Thomas' Woche: Karneval, Strafvollzug und Rechtsausschuss

Als erster Termin der vergangenen Woche stand Dienstags direkt ein Treffen mit über 40 Prinzessinnen und Prinzen an: in Mainz wurden mehr als 20 Kinderprinzenpaare aus dem nördlichen Rheinland-Pfalz herzlich empfangen. Es ist immer wieder erfreulich, dass so viele Kinder und Jugendliche Spaß an der Pflege des Kulturguts Karneval haben- laden Fastnacht und Karneval doch dazu ein, Politik und Gesellschaft kritisch und humorvoll unter die Lupe zu nehmen.

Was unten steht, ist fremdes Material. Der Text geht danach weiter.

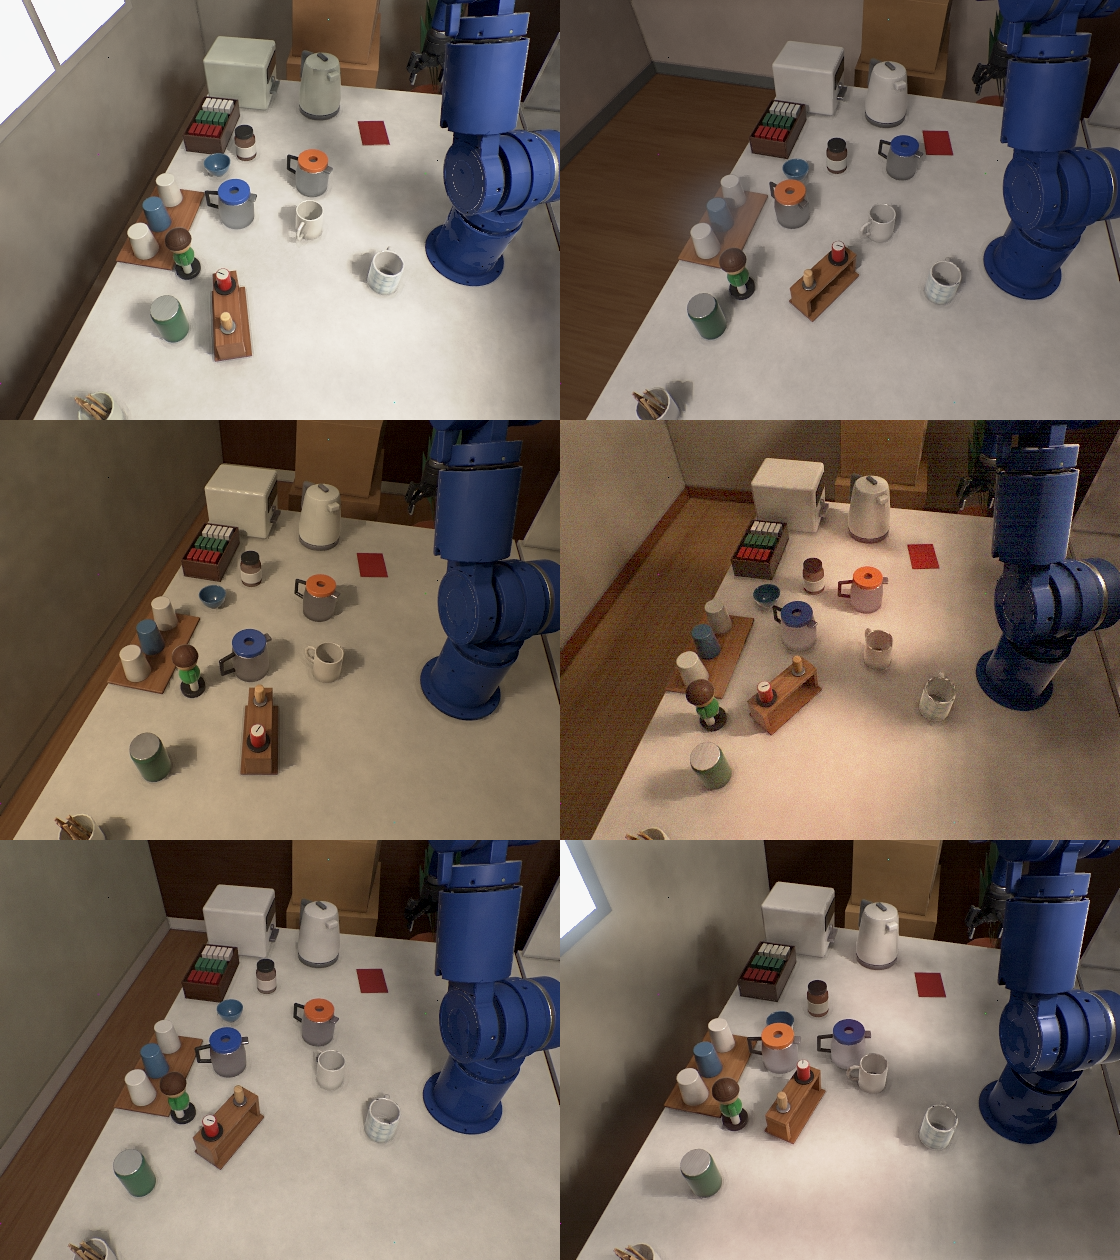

Mittwochs durfte ich die Vertreter des Bundes der Strafvollzugsbediensteten in Mainz willkommen heißen. In einem guten Austausch besprachen wir dabei die personelle Situation in den JVA sowie die Organisation der Arbeitsabläufe im Strafvollzug. Am Abend fand der parlamentarische Abend des Verbraucherschutzes statt. Ein gute Gelegenheit, um Kontakte zu knüpfen und Erfahrungen mit den Akteuren auszutauschen.

Am Donnerstag fand wieder ein Ausschuss statt: im Rechtsausschuss berichtete Minister Herbert Mertin über das Brexit-Übergangsgesetz für Rheinland-Pfalz. Hier befindet sich unser Land auf einem sehr guten Weg.

 

 

Do

14

Feb

2019

Pressemitteilung: Höhere Fördersätze für Kommunen erleichtern den Bau von Radwegen und den Ausbau von Straßen und Brücken auf freier Strecke

Der Landtagsabgeordnete Thomas Roth (FDP) aus dem Westerwald begrüßt die Entscheidung von Verkehrsminister Dr. Volker Wissing, die Fördersätze für kommunale Infrastrukturmaßnahmen um zehn Prozent zu erhöhen, ausdrücklich. Statt bis zu 70 Prozent zahlt das Land bei neuen Projekten für den Bau von Radwegen und den Ausbau von Straßen auf freier Strecke künftig bis zu 80 Prozent der zuwendungsfähigen Kosten. Einen „Turbo-Zuschlag“ um weitere zehn Prozent (auf bis zu 90 Prozent) gibt es für den Bau von Pendler-Radrouten.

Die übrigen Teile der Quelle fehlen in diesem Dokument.